Finding integer representation as difference of two triangular numbers Since $n = \frac{n(n+1)}{2}-\frac{n(n-1)}{2}$, every natural number can be represented as the difference of two triangular numbers:
$ n = \frac{a(a+1)}{2}-\frac{b(b-1)}{2}$. Finding such a representation gives a factorization of $n = \frac{(a+b)\cdot(a-b+1)}{2}$.

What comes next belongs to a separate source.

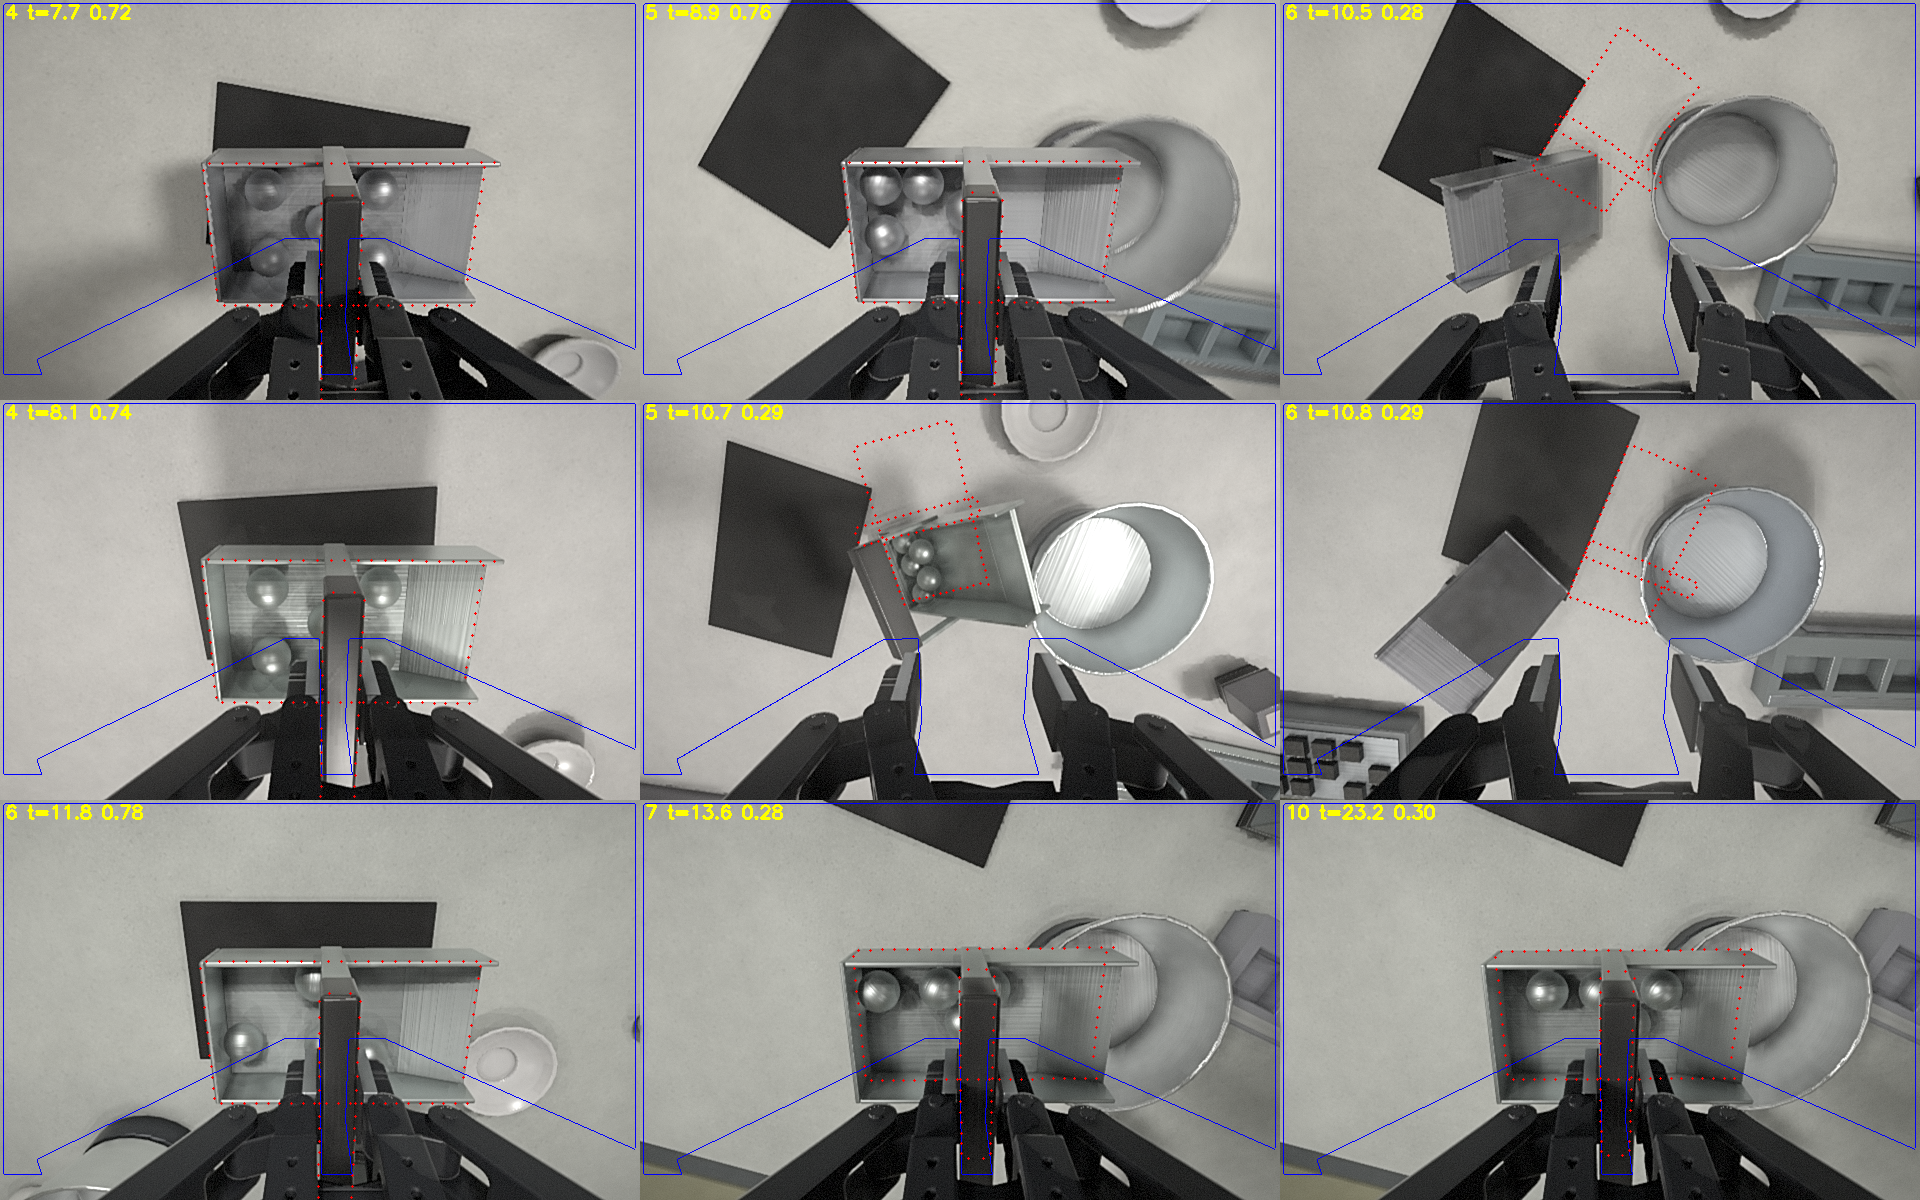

A naive way of finding such representations would be to set 
$x = floor(0.5+\sqrt{0.25+2n})$
while True:
  x = x+1
  set y = x(x+1)/2 -n
  if issquare(8*y+1):
      b = (1+sqrt(8*y+1))/2
      if x-b+1 = 0 (mod 2):
         return (x-b+1)/2,x+b
      else:
         return x-b+1,(x+b)/2

Although to me unclear why this algorithm should terminate, I have implemented it in python and the running time for $n=p\cdot q$ with two unequal primes $p$ and $q$ seems to be $n^{0.38} < n^{0.5} = \sqrt{n}$, which seems to be better than trial division.
It is known, that one can find very fast a representation of $n$ as a sum of three triangular numbers by first finding a representation of $8n+3$ as a sum of three squares using the algorithm of Shallit and Rabin.

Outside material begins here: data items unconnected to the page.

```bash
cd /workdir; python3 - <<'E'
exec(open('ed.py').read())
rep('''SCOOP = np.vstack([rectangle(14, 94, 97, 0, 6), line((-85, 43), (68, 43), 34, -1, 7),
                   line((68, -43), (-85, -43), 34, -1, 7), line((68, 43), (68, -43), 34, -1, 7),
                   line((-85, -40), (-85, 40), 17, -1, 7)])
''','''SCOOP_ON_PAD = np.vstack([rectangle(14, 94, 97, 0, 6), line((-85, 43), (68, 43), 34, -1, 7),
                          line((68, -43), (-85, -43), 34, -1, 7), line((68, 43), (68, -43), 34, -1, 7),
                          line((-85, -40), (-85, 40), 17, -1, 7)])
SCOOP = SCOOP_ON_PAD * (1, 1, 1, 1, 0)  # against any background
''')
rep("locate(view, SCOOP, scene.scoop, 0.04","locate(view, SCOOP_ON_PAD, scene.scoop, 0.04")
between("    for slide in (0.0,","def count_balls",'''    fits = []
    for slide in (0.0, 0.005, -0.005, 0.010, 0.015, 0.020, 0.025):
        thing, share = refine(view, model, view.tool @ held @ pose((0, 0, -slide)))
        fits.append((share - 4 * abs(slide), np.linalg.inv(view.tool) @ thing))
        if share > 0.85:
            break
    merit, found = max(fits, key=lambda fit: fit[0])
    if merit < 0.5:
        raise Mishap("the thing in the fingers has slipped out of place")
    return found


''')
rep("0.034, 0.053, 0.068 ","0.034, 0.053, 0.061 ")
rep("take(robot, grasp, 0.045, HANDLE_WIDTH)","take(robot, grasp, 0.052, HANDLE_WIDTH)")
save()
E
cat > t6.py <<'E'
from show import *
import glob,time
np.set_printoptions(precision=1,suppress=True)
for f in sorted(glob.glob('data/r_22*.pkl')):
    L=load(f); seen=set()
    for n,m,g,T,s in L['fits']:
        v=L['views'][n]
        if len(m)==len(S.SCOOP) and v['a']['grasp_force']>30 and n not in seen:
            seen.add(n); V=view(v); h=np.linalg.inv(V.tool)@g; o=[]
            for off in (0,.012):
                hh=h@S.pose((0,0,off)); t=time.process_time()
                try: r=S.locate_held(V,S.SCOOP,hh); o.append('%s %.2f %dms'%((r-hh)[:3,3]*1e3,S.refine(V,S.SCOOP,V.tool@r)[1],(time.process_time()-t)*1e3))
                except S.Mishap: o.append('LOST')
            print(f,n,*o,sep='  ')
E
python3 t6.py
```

So in essence I have two questions:
1) Does anybody know a reason why the above naive algorithm should terminate.
2) Does anybody know of a faster way to find such (nontrivial) representation of $n$ without factoring $n$ first?
 A: The representations of this type correspond one-for-one to odd divisors of $n$. So your request for a method for constructing such a representation without factoring seems to be hopeless: if you have a method for constructing such a representation it is automatically a method for factoring. See Wikipedia: Polite number.
A: There is a quick way to find solutions even without (completely) factoring. In particular, write $2n = 2^{\alpha} m$, where $m$ is odd and use the factorization $2n = m \cdot 2^{\alpha}$ to find $a$ and $b$. This gives
$$
a = \frac{2^{\alpha} + m - 1}{2}, \quad b = \frac{|2^{\alpha} - m| + 1}{2},
$$
which always results in a non-trivial solution unless $n$ is a power of $2$ (in which case it is well-known that there is no representation of $n$ as the sum of a set of consecutive integers of size $> 1$).
A: For 2) it is possible to get subexponential time.
If $n$ is prime there are few representations.
So you want $2n=(a+b)(a-b+1)$ in nontrivial way.
Factor $2n$ in subexponential time and for all divisors
$d$ of $2n$, write $2n=dd'$.
Solve $a+b=2d,a+b-1=d'$ to get 
$$a=d-1/2+d'/2,b=d+1/2-d'/2$$.
In case $a,b$ are integers, you have found representation.
I wouldn't expect your approach to give efficient factoring algorithm.